RSpec.configure do |config|
  config.use_transactional_fixtures = false
    config.before(:suite) do
      DatabaseCleaner.strategy = :transaction
      DatabaseCleaner.clean_with(:truncation)
    end
    config.before(:each) do
      DatabaseCleaner.start
    end
    config.after(:each) do
      DatabaseCleaner.clean
    end
end

Testing

Now we can use bundle exec rspec to run our tests from within the dummy app. Later, when we want to do integration with our real app, we should start by adding our gem to the app’s Gemfile via file-path. Doing so, we are able to work at our engine and viewing the results right in our development app (see later in this article).

Working

Engines are IMO a very great idea. The engine’s directory structure is very similiar to a Rails dir structure. So placing all our stuff in the right place, will automatically load that files, e.g.:

  • my_engine/config/locales/en.yml
  • Cstom I18n strings
  • my_engine/app/controllers/models/my_engine/model1.rb
  • my_engine/db/migrate/123123123_migration1.rb
  • my_engine/app/assets/stylesheets/my_engine.css.scs
    • This stylesheet can be included in our real App with require my_engine inside the application.css manifest
  • …etc.

Namespacing everything

It is a good idea, to namespace the models, controllers etc.

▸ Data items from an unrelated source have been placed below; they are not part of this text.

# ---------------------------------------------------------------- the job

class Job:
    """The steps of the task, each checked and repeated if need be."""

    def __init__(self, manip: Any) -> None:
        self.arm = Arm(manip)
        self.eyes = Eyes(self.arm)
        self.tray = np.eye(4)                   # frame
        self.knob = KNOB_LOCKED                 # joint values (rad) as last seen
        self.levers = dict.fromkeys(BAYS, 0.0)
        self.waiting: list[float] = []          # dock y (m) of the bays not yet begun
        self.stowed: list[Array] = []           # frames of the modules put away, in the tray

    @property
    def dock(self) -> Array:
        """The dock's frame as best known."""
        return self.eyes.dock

So make sure, the lib/feedmaker/engine.rb includes the isolated namespace:

module MyEngine
  class Engine < ::Rails::Engine
    isolate_namespace MyEngine
  end
end

Also, the models can be put into the same namespace, to avoid name collisions in the app later on.

# app/models/my_engine/model1.rb
class MyEngine::Model1< ActiveRecord::Base
  • Namespace the controller in the same way, putting everything under app/controllers/my_engine.
  • Same for views, which are located under app/views/my_engine/...

Routes

Add routes to config/routes in this way:

MyEngine::Engine.routes.draw do
  resources "feeds"
  root to: "feeds#index"
end

Due to our isolation, this resource will look for an feeds_controller inside the my_engine namespace.

Using the engine

Adding the gem to the Gemfile

# real applications Gemfile
#gem "my_engine"  # production
#gem "my_engine" ,path: '~/repos/my_engine'   # development
  • Copy over the migrations with
    rake my_engine:install:migrations
    

    and migrate.

  • Add assets to the manifest files, if required
  • Mount the engine to a specific URL:
# config/routes.rb
mount MyEngine::Engine => "/engine"
  • This will map the “/engine” url to the root-path from MyEngine.
  • Every other resource is also located under this namespace, e.g. the feeds_controller from above can be reached from “/engine/feeds”

Pitfalls

  • The engine routes and url-helper are automatically namespaced to our engine’s namespaces, due to the isolated Engine directive. So do not use my_engine_model1_path, but model1_path in the engine’s views and controller.
  • An isolated mountable app normally render’s it own’s layout file (e.g. active admin has a own admin template). If you want to render from the Main-app’s template, change the app/controllers/my_engine/application_controller.rb, to inherit from the main app’s controller:
class MyEngine::ApplicationController < ApplicationController
  • If you are in the situation, that you use url-helpers in the app’s layout (or included partials), than you will get an error, that these helpers can not be found. Prefix the helper’s call with my_app -> link_to my_app.search_path

Conclusion

Looks a little bit messy, but after some setup everything works very nicely. Engines should be used, if there is a clearly distinguishable part of the app, which is independent from the rest. e.g. provision of assets, CMS-related features.